Rezensionen

[Katja liest die Deutscher Buchpreis Shortlist] Marion Poschmann: Die Kieferninseln #dbp17

In einem anderen Beitrag hatte ich bereits meine Idee angekündigt, die Werke auf der Shortlist des Deutschen Buchpreises 2017 lesen zu wollen und habe die sechs nominierten Romane auch einmal kurz vorgestellt. Inzwischen bin ich mit meiner kleinen Leseaktion vorangekommen und stelle hier einmal kurz meine Eindrücke zu den einzelnen Büchern vor.

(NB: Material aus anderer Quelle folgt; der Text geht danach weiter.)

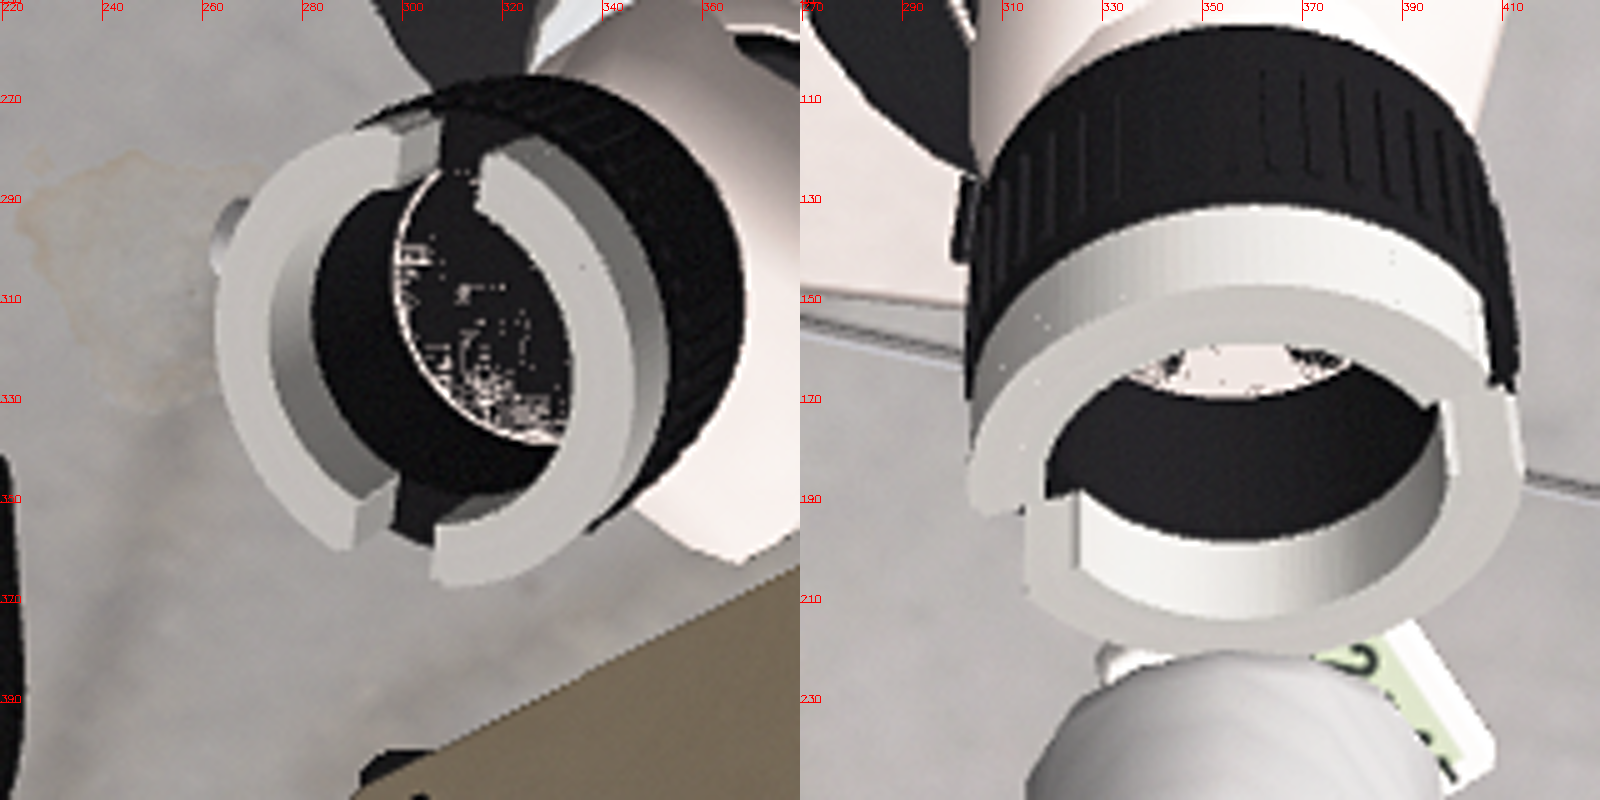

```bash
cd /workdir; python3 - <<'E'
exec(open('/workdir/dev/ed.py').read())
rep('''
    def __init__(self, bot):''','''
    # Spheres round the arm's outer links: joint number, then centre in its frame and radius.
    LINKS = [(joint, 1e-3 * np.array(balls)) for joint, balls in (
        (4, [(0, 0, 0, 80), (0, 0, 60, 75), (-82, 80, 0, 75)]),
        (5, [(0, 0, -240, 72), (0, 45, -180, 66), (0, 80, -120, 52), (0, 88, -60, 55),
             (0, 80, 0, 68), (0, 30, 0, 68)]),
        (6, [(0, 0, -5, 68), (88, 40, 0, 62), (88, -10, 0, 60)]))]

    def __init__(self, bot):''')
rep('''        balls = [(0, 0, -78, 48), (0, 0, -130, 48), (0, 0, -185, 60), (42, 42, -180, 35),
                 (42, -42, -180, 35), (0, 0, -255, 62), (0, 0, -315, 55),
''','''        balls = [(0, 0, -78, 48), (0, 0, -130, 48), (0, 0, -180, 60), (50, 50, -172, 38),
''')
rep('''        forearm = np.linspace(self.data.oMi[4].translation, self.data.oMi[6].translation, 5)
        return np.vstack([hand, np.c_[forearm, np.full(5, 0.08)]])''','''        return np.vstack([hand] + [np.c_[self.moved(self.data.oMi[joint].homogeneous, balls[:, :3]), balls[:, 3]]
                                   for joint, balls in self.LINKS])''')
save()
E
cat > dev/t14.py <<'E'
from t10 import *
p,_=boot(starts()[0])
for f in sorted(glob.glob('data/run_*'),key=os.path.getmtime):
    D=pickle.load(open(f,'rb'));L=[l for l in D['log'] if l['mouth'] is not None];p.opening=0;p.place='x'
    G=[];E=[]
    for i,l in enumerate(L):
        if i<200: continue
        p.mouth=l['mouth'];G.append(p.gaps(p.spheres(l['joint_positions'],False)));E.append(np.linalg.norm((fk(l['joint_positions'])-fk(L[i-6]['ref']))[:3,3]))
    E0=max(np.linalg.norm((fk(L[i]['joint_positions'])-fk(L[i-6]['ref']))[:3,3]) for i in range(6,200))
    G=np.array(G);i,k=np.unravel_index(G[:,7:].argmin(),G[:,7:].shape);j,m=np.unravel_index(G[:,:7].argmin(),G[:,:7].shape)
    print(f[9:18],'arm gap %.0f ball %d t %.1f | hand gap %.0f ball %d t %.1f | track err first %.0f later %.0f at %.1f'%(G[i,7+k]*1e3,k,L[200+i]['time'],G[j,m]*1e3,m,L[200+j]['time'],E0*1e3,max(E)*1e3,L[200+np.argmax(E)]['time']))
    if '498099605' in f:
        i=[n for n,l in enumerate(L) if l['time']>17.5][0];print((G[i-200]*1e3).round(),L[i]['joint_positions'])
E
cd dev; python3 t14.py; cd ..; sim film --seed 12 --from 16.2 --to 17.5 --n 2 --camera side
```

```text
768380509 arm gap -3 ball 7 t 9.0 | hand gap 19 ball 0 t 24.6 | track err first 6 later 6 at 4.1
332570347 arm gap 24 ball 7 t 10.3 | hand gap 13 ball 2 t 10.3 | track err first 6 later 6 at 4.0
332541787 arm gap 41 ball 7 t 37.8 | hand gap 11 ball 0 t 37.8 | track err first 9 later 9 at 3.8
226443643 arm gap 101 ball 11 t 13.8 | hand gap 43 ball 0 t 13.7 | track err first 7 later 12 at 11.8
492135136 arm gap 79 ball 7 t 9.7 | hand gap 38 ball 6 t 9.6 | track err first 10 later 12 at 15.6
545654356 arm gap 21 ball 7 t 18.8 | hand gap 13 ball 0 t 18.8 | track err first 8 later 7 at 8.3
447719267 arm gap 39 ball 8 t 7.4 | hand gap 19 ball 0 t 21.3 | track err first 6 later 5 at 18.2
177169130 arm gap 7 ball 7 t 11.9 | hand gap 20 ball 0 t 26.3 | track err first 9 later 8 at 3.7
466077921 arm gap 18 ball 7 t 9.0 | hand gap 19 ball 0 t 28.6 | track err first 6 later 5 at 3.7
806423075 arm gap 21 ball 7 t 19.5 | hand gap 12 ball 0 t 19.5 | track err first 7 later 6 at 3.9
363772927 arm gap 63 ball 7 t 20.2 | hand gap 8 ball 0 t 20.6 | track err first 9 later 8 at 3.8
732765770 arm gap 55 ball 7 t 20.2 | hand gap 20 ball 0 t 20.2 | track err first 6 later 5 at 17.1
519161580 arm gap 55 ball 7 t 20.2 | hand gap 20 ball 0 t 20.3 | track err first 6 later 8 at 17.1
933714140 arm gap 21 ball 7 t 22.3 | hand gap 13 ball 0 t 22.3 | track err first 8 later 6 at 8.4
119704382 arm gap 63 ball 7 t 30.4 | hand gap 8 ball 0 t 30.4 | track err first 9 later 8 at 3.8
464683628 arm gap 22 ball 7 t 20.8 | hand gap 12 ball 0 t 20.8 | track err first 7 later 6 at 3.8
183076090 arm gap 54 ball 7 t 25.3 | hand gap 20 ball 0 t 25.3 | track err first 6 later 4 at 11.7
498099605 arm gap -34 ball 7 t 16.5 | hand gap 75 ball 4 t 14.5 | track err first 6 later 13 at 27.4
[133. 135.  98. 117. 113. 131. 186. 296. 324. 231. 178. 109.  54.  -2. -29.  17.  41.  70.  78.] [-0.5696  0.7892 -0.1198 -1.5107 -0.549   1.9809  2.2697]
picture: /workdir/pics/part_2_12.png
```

Marion Poschmann: Die Kieferninseln

Gilbert Silvester, Privatdozent und Bartforscher im Rahmen eines universitären Drittmittelprojekts, steht unter Schock. Letzte Nacht hat er geträumt, dass seine Frau ihn betrügt. In einer absurden Kurzschlusshandlung verlässt er sie, steigt ins erstbeste Flugzeug und reist nach Japan, um Abstand zu gewinnen. Dort fallen ihm die Reisebeschreibungen des klassischen Dichters Basho in die Hände, und plötzlich hat er ein Ziel: Wie die alten Wandermönche möchte auch er den Mond über den Kieferninseln sehen. Auf der traditionsreichen Pilgerroute könnte er sich in der Betrachtung der Natur verlieren und seinen inneren Aufruhr hinter sich lassen. Aber noch vor dem Start trifft er auf den Studenten Yosa, der mit einer ganz anderen Reiselektüre unterwegs ist, dem Complete Manual of Suicide. (Inhaltsangabe und Coverbild: Suhrkamp Verlag)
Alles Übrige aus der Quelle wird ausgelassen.